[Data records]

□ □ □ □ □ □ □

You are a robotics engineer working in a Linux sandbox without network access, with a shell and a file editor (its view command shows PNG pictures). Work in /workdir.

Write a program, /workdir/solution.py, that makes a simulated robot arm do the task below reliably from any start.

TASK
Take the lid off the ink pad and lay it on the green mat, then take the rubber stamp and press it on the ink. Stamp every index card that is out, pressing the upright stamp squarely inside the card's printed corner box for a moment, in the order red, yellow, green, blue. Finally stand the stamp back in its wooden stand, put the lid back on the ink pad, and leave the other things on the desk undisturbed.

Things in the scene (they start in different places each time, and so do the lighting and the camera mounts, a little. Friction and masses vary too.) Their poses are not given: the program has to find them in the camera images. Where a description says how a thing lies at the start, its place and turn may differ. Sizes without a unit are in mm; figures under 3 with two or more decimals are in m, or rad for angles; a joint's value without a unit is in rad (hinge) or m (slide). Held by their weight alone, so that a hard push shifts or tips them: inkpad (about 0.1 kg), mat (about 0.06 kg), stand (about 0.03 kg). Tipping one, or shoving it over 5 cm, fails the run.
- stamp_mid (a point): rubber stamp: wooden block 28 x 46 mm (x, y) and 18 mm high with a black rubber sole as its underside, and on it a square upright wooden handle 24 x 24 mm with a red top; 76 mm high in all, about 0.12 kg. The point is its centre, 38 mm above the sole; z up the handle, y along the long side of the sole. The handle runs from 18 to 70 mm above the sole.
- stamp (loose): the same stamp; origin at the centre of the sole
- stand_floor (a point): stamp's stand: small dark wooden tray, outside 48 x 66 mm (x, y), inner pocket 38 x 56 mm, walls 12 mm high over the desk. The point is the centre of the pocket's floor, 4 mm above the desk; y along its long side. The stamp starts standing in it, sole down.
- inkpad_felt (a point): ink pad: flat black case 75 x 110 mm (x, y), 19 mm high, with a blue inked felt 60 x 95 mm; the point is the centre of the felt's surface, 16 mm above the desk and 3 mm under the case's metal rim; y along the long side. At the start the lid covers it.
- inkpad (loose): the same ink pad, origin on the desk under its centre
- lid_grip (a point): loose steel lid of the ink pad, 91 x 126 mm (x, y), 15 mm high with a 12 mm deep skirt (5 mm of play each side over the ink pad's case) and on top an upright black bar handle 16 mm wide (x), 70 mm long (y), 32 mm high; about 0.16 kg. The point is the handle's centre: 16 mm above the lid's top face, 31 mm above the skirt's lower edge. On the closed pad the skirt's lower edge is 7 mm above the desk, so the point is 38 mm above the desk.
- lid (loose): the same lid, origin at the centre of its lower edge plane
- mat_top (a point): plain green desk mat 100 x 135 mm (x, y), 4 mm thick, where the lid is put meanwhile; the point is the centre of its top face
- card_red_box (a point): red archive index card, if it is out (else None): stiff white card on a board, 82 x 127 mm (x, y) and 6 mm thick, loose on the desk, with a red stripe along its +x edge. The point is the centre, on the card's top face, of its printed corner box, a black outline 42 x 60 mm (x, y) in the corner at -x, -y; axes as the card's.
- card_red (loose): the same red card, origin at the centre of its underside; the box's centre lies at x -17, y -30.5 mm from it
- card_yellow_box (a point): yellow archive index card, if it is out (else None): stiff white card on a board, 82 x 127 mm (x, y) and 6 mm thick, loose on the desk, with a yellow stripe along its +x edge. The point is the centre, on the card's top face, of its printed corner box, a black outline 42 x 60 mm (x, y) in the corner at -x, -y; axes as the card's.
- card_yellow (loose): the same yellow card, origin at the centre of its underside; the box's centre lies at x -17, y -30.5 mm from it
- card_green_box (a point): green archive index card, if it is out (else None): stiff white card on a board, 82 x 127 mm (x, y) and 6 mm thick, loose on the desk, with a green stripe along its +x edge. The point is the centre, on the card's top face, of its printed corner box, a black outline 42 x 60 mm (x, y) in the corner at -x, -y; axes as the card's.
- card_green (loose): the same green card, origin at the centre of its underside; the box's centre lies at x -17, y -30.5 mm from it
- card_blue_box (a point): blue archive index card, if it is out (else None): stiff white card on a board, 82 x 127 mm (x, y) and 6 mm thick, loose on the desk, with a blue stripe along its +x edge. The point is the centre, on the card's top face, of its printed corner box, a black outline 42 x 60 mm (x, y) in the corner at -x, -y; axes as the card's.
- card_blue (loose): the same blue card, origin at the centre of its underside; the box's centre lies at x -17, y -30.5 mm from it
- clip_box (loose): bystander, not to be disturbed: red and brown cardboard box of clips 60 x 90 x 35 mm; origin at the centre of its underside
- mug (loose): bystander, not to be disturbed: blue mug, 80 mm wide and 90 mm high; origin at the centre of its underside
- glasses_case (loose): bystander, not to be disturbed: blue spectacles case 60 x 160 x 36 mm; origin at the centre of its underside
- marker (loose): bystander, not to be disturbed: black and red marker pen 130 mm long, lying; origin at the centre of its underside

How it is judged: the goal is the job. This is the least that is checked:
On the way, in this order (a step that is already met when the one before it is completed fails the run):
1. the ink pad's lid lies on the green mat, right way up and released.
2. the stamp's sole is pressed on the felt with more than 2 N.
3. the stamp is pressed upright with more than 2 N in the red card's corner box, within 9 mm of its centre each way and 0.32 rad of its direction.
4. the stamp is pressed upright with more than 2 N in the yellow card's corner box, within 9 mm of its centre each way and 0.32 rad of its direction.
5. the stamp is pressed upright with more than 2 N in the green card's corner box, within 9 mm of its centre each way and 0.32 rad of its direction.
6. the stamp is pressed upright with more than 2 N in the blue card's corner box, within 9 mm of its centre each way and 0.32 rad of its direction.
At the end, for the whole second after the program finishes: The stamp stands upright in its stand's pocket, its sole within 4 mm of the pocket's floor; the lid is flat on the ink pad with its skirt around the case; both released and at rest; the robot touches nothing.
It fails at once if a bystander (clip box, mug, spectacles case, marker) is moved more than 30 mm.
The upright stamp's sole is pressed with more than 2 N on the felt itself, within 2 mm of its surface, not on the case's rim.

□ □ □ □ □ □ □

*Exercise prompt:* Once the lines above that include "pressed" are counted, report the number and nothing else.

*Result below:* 6